At 8pm this evening, in an all too familiar manner, the Prime Minister addressed the nation once again to inform us that England would return to lockdown, instructing people to “stay at home”, mirroring his announcement at the start of the pandemic in March.
During the eight-minute address, the Prime Minister hinted that this latest lockdown in England will last until the middle of February.
In addition to essential activities such as shopping for food and medicine, caring for vulnerable people and fleeing harm, the current guidance for moving home remains the same, meaning people in England will still be able to move and removal firms, tradespeople, and estate agents can still operate by going inside homes.
You can still move home. People outside your household or support
bubble should not help with moving house unless absolutely necessary.
Estate and letting agents and removals firms can continue to work. If you
are looking to move, you can go to property viewings.
Follow the national guidance on moving home safely, which includes
advice on social distancing, letting fresh air in, and wearing a face covering.
Mark Hayward, Chief Policy Adviser, Propertymark, comments: “We welcome the news that the housing market is to remain open throughout this new lockdown period, but it is essential that all agents continue to play their part in reducing the spread of the virus through following all relevant guidance on how to safely conduct viewings.
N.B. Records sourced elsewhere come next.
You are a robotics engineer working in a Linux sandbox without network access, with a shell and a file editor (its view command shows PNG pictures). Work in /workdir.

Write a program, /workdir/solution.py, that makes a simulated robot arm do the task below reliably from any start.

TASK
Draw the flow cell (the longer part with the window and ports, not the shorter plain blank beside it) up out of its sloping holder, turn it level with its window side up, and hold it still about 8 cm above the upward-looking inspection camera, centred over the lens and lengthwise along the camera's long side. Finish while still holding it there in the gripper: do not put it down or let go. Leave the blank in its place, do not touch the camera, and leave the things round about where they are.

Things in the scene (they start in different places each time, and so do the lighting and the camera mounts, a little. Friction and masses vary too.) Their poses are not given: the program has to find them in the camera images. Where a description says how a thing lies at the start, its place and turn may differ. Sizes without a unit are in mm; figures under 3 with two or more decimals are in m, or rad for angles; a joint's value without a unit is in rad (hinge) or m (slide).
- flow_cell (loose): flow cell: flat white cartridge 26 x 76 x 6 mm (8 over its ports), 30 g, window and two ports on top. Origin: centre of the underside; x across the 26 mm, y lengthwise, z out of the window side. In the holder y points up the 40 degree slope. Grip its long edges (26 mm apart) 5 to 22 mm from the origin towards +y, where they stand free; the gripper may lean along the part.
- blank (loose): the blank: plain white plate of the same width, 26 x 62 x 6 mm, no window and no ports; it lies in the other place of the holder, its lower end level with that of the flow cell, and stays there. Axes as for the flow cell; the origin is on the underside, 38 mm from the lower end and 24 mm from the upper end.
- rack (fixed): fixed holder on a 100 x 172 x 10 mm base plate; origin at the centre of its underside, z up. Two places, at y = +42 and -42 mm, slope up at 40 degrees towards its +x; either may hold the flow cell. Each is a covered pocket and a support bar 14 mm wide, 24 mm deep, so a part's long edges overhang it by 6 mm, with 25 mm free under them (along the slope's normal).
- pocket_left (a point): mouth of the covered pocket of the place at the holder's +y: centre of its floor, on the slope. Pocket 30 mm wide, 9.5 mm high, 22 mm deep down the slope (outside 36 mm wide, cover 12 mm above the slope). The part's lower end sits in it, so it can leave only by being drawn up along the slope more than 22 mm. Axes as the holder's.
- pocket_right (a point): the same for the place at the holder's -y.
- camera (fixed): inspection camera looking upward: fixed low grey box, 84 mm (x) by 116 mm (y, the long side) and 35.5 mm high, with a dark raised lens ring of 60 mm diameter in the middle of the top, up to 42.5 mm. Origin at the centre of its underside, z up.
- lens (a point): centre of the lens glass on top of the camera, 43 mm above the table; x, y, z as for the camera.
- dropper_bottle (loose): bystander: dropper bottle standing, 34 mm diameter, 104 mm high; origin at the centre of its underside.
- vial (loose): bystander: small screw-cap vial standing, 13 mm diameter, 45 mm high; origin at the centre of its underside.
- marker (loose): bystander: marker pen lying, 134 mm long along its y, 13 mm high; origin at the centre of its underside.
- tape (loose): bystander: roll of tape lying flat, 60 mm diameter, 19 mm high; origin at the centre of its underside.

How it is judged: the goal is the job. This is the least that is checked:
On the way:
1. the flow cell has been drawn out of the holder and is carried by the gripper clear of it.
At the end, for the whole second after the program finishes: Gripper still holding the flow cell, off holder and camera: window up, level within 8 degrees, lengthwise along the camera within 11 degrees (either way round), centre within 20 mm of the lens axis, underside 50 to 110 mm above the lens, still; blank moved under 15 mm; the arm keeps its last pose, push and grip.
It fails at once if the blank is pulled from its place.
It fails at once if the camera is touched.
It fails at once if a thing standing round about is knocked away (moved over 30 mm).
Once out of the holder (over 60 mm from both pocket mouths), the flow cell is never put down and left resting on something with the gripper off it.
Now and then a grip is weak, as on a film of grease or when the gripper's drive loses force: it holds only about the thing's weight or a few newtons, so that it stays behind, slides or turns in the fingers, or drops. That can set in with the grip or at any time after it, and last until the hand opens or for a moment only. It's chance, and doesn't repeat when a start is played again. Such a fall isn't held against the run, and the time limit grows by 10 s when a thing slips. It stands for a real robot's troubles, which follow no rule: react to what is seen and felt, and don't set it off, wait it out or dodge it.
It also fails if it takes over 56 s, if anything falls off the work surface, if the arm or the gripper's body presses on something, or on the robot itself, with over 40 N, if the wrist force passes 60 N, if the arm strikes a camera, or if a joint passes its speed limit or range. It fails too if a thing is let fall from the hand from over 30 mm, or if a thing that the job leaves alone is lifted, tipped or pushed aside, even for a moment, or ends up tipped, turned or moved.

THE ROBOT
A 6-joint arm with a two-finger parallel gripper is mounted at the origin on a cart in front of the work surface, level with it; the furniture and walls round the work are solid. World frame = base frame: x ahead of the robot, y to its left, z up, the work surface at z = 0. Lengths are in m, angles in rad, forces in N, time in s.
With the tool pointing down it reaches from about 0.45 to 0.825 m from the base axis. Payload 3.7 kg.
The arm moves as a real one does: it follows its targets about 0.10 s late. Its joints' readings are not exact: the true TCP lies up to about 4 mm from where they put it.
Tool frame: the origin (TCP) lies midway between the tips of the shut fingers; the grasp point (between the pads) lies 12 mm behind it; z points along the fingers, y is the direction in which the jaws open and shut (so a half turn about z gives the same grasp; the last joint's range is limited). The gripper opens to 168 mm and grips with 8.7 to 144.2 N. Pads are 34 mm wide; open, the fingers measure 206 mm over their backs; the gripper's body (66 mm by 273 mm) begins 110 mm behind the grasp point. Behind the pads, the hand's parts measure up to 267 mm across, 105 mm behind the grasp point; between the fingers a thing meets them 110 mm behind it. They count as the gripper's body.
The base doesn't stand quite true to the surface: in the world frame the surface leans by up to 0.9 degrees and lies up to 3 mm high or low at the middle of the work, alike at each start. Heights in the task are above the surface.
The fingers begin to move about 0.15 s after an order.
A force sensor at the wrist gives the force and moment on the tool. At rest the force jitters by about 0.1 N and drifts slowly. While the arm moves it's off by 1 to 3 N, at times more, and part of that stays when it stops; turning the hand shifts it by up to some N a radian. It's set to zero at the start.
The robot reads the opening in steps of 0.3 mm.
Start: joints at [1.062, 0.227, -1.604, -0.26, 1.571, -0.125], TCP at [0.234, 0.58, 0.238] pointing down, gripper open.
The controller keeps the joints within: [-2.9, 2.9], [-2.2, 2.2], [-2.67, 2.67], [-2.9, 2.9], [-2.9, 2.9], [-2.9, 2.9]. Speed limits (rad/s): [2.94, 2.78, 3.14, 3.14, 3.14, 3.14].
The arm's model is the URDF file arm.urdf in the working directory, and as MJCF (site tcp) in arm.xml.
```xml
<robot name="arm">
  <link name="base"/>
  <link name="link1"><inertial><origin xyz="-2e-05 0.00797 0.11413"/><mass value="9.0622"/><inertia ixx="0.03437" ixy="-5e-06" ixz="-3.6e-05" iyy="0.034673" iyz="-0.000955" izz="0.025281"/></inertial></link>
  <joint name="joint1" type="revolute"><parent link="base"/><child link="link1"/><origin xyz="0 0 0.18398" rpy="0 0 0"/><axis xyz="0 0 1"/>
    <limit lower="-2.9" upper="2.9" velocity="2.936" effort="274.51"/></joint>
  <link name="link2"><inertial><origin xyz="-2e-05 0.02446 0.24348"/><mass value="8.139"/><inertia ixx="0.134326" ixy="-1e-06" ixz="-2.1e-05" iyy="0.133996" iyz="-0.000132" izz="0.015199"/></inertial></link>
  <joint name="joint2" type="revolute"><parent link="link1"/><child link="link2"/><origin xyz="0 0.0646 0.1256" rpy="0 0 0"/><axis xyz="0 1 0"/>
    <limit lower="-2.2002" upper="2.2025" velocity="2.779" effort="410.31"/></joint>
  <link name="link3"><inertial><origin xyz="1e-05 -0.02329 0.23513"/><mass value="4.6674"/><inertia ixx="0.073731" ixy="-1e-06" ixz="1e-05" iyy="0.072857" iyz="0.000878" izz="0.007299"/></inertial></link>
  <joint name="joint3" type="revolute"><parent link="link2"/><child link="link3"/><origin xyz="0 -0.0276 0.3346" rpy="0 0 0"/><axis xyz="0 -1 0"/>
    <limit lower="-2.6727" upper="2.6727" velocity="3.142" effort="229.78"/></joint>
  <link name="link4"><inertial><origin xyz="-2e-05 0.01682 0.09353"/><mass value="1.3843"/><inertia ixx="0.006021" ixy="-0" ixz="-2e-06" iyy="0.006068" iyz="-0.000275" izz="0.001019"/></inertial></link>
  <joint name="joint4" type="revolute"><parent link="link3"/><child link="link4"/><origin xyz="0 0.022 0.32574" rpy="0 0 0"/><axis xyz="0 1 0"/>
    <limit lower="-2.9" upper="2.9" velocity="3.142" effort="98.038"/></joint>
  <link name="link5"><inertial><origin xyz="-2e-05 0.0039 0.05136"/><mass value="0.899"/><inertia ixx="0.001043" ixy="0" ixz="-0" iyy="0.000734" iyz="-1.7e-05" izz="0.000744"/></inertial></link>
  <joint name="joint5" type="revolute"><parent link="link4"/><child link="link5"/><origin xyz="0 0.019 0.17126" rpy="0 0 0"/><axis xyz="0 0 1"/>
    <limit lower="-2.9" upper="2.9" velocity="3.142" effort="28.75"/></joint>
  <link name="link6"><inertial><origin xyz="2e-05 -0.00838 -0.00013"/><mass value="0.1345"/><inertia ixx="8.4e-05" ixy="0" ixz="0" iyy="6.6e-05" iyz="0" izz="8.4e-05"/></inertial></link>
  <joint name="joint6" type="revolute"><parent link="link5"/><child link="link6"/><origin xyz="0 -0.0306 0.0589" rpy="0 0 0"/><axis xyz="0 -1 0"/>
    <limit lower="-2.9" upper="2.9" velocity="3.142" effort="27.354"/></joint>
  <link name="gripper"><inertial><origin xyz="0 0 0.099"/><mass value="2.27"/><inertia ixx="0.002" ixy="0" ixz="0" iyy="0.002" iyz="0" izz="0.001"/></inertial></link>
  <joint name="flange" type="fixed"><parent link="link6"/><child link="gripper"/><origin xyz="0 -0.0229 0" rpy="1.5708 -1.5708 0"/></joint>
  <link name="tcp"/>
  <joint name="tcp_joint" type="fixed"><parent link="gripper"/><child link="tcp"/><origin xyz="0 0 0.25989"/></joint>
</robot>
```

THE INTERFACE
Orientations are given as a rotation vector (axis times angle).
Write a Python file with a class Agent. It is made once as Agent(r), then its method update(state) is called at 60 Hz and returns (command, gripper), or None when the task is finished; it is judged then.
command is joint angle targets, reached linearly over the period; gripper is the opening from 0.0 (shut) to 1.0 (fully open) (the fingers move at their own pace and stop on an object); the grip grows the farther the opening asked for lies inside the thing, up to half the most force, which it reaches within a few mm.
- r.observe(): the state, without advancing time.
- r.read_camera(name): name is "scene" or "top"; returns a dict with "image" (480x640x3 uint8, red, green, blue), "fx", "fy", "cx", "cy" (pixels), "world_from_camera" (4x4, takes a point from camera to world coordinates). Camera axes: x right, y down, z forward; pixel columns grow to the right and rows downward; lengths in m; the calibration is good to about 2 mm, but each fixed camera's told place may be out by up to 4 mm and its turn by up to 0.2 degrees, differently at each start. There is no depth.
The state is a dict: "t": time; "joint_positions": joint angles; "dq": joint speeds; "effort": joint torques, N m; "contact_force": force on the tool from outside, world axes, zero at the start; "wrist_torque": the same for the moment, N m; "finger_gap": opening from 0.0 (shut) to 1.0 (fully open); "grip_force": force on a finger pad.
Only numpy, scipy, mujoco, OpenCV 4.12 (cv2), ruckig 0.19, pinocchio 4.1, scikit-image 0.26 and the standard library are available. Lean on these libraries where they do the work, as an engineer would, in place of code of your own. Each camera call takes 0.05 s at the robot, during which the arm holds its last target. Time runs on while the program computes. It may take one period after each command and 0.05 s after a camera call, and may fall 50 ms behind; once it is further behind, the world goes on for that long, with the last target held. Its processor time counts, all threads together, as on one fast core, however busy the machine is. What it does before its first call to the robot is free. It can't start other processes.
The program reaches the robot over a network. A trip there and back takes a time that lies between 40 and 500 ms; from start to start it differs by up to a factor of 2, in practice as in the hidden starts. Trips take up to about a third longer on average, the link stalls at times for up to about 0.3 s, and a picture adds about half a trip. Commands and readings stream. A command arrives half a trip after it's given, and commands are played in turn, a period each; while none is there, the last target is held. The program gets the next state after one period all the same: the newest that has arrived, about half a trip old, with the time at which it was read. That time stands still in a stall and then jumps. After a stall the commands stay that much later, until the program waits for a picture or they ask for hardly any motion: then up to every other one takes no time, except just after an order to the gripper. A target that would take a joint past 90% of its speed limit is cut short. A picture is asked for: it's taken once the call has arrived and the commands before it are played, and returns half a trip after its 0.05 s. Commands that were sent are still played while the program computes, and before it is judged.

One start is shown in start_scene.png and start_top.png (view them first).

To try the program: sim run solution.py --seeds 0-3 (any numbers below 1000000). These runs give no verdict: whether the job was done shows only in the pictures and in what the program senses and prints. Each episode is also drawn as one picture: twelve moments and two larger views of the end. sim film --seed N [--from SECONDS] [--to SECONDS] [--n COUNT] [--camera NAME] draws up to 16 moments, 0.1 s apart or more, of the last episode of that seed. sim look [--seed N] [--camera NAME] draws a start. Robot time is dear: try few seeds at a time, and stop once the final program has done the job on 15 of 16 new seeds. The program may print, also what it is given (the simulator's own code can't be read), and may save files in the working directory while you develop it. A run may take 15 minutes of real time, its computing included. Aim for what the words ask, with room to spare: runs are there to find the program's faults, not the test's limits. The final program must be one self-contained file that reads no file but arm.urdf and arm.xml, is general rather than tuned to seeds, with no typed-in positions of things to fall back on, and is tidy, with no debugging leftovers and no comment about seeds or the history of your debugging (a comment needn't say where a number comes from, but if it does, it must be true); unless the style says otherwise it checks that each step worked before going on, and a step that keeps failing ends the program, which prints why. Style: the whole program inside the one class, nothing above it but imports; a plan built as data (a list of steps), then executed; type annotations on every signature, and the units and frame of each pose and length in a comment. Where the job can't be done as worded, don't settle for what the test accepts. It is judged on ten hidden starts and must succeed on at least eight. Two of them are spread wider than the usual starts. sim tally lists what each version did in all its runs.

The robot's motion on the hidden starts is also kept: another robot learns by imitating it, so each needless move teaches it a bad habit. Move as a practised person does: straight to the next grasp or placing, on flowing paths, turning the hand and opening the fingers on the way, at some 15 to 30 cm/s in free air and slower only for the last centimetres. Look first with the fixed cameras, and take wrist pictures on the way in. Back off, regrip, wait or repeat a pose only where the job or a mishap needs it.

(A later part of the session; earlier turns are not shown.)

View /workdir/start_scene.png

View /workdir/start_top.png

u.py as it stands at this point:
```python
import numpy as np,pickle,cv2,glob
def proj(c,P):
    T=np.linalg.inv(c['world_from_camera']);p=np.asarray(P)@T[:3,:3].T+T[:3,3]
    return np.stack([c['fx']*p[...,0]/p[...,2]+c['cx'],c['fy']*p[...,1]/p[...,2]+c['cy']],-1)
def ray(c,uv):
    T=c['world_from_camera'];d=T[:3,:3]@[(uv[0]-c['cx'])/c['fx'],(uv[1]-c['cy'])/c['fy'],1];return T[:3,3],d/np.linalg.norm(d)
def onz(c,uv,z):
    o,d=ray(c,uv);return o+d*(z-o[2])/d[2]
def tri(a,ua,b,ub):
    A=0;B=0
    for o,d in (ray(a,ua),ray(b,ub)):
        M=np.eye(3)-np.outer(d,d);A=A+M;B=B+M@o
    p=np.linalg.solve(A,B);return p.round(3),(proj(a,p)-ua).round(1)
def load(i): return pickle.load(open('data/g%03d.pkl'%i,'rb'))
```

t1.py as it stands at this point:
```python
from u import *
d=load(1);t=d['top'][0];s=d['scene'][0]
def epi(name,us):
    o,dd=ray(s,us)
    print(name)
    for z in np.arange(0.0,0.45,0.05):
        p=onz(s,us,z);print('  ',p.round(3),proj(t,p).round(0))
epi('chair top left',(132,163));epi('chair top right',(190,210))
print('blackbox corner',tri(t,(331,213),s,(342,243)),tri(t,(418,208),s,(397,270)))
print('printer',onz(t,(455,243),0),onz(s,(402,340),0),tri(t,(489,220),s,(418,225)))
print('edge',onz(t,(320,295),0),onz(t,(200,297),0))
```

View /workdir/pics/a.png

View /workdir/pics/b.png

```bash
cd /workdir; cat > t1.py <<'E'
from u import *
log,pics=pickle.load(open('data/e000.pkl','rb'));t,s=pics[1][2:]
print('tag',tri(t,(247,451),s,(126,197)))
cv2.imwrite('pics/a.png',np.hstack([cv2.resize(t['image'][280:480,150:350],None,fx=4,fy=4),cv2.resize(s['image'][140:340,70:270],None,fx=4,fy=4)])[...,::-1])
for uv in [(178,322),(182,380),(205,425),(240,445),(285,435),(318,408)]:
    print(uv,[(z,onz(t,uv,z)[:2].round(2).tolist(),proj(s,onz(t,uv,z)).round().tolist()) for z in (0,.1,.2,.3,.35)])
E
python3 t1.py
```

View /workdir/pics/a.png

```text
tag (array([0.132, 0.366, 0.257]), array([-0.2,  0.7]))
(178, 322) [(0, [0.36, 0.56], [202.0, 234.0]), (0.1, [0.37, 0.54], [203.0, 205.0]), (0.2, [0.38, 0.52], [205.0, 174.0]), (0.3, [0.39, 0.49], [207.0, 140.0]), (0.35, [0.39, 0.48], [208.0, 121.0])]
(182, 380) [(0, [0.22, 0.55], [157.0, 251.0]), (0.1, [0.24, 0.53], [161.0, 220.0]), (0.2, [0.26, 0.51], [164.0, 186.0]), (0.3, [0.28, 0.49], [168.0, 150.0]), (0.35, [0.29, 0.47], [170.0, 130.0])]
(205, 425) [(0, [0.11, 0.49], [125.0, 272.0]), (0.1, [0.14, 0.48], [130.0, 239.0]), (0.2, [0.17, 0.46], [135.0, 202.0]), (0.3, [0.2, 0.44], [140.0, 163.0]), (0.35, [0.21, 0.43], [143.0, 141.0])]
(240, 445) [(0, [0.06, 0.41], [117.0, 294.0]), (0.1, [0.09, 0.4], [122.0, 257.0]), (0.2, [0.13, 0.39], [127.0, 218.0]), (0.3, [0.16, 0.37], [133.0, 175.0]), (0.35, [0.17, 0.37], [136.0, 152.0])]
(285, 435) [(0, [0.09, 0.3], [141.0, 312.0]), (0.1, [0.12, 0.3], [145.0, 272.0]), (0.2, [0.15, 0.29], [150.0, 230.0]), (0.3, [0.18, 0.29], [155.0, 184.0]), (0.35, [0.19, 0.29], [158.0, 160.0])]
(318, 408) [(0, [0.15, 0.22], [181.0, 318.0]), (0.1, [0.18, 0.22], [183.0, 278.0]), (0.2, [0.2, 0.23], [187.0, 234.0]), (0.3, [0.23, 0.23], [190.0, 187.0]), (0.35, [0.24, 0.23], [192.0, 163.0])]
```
It is vital that agents operate in accordance with government and Propertymark guidelines to help prevent the spread of Covid-19, keep movers and buyers safe and keep the housing market moving through these uncertain times.”
Marc von Grundherr, Director of Behnham and Reeves, commented: “The latest news of another national lockdown should do little to slow the momentum of the UK property market, given that official government advice still deems it ok to transact and move home.
“As a result, the industry will continue to service the vast number of homebuyers who have entered the market since last spring and this will ensure that many more will benefit from the current stamp duty holiday.
“With no speed bumps in sight for the time being, the market is now clear to accelerate through the gears throughout the coming year and we should see a healthy increase in transactions and price growth over the coming months, if not, across the remainder of the year.”
Hugh Wade-Jones, Managing Director of Enness Global Mortgages, adds: “It remains business as usual for the UK property market and as a result, it’s unlikely we will see any decline in the huge levels of buyer activity seen since last year, nor should we see property prices detract from their current upward trend.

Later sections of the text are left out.